Terence Hill in piazza Duomo per Don Matteo 9 (foto archivio Fabrizi)

di C.F.
Twitter @chilodice

Centoventi euro più per ogni commerciante del centro storico e 150 euro per ogni ristoratore. Questo il contributo volontario proposto lunedì pomeriggio dal presidente di Confcommercio Andrea Tattini ai propri associati per sostenere l’operazione Don Matteo 10, le cui riprese scatteranno la prossima primavera.  La notizia è riportata da Il Messaggero

Commercianti e ristoratori pronti ad autotassarsi L’adesione degli associati è comunque tutta da verificare, considerando che nella sede di via Nuova hanno fatto capolino soltanto una decina di titolari di attività, a fronte degli oltre 200 invitati nei giorni scorsi all’incontro. Tra i presenti la disponibilità a compiere uno sforzo per far restare in città Terence Hill, Simone Montedoro e Nino Frassica è stata comunque unanime, mentre Tattini martedì mattina ha raccontato: «Diversi commercianti mi hanno chiamato per scusarsi dell’assenza e assicurare la propria disponibilità, un fatto piuttosto raro»

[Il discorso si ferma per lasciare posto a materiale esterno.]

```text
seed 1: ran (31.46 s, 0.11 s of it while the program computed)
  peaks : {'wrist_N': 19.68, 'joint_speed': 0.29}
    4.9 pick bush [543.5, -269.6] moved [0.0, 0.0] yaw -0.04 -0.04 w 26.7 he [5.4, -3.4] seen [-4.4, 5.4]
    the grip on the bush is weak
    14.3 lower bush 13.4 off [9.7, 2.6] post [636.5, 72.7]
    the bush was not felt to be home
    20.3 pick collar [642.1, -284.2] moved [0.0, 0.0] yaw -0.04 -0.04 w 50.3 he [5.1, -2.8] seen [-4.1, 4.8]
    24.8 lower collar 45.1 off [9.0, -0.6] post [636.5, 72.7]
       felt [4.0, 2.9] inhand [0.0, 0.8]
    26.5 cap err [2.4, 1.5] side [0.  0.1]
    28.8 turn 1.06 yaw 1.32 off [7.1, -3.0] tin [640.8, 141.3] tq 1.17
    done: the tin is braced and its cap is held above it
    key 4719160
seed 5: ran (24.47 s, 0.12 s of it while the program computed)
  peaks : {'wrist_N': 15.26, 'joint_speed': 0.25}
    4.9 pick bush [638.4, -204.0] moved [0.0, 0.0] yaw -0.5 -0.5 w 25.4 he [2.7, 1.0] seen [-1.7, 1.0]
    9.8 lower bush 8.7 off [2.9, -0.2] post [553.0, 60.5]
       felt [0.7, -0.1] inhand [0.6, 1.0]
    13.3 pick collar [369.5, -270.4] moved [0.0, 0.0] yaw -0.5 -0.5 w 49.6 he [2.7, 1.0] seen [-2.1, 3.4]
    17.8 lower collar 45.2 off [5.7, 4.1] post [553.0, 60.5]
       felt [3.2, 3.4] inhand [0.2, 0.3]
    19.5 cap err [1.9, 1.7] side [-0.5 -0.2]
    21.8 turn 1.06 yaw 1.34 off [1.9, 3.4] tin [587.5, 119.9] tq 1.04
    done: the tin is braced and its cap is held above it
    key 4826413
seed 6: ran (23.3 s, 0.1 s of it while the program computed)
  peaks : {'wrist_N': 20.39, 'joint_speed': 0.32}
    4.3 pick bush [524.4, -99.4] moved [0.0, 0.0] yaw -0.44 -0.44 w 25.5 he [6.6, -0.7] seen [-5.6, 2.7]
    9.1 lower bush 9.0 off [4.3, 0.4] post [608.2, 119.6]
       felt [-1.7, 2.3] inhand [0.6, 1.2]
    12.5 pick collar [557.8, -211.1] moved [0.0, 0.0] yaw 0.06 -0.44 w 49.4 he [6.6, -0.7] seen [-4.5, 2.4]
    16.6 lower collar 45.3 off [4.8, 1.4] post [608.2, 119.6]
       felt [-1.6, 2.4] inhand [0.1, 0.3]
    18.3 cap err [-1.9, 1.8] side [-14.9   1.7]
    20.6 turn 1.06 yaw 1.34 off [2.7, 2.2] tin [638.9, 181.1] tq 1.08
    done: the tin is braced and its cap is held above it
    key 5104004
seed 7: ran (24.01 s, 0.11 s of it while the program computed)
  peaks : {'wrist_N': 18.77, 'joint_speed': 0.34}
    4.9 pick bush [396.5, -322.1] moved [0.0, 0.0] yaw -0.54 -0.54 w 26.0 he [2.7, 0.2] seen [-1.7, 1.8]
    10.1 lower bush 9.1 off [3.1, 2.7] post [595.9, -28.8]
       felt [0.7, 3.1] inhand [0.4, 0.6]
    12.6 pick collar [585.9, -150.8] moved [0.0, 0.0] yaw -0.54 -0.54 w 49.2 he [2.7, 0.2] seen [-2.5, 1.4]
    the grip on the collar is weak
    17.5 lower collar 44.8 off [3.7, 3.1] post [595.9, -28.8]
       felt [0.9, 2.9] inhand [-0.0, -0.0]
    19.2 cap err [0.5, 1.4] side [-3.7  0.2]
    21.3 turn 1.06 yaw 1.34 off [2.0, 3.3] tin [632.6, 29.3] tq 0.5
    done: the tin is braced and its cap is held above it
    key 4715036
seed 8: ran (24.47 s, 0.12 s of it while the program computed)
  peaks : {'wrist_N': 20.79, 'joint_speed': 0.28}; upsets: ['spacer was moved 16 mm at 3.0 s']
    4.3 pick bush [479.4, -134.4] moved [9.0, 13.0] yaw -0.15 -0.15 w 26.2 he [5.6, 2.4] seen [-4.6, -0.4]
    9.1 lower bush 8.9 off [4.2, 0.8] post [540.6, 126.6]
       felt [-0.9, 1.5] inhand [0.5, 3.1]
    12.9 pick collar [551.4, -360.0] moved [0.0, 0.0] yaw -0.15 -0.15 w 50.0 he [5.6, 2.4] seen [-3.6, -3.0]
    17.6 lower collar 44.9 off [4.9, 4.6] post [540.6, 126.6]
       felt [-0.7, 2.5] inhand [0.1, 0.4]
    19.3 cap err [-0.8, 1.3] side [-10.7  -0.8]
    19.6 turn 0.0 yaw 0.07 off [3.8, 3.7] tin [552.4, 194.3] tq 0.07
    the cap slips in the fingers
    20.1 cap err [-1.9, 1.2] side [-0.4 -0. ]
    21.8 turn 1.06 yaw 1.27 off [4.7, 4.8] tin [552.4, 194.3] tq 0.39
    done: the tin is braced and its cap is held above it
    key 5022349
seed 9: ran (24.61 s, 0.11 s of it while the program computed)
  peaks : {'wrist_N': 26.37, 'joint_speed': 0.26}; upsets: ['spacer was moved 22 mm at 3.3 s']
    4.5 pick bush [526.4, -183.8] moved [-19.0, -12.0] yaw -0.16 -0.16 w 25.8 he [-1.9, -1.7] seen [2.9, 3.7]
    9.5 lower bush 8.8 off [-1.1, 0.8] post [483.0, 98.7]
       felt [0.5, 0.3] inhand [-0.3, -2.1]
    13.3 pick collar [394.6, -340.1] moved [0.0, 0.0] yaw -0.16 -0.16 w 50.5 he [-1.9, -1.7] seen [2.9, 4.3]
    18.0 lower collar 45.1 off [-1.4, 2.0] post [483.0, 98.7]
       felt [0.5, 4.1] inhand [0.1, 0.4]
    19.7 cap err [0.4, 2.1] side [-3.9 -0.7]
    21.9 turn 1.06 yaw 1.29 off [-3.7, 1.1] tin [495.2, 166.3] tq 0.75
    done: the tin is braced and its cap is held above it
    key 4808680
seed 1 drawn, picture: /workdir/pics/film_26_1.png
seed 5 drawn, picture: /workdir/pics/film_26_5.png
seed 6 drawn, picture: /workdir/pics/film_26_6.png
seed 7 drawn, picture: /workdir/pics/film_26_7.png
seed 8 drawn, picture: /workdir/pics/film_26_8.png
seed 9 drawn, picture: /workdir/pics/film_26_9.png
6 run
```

Altre 80 mila da Fondazioni, banche e Comune Anche perché, va detto, che per Don Matteo 9 a stringere la cinghia per sperimentare la potenza promozionale della fiction erano stati soltanto gli albergatori, oltre ovviamente il Comune che con fondi Puc 2 ha commissionato 48 mila euro di video promozionale alla Lux Vide, che produce lo sceneggiato. Oltre al contributo volontario richiesto a commercianti e albergatori, a far quadrato intorno al prete detective trasferitosi nell’ultima stagione a Spoleto saranno Fondazioni, istituti di credito ed ente che si sarebbero impegnati a versare complessivamente 80 mila euro.

Vitto e alloggio per cast e troupe Alla somma si aggiungono circa 40 mila euro attesi da ristoratori e commercianti dell’acropoli, i primi a beneficiari dell’effetto Don Matteo, ma anche da chi vorrà a vario titolo mettere mano al portafogli. Lo sforzo della città servirà ad assicurare vitto e alloggio gratuito a troupe e cast della fiction, circa 70 persone che per almeno un paio di mesi e a scaglioni dovrebbero essere di stanza a Spoleto. «Del resto – ha ribadito Tattini – l’efficacia dell’operazione di promozione della città è indiscutibile». Ma dalla Lux vide risposte definitive ancora non se ne hanno.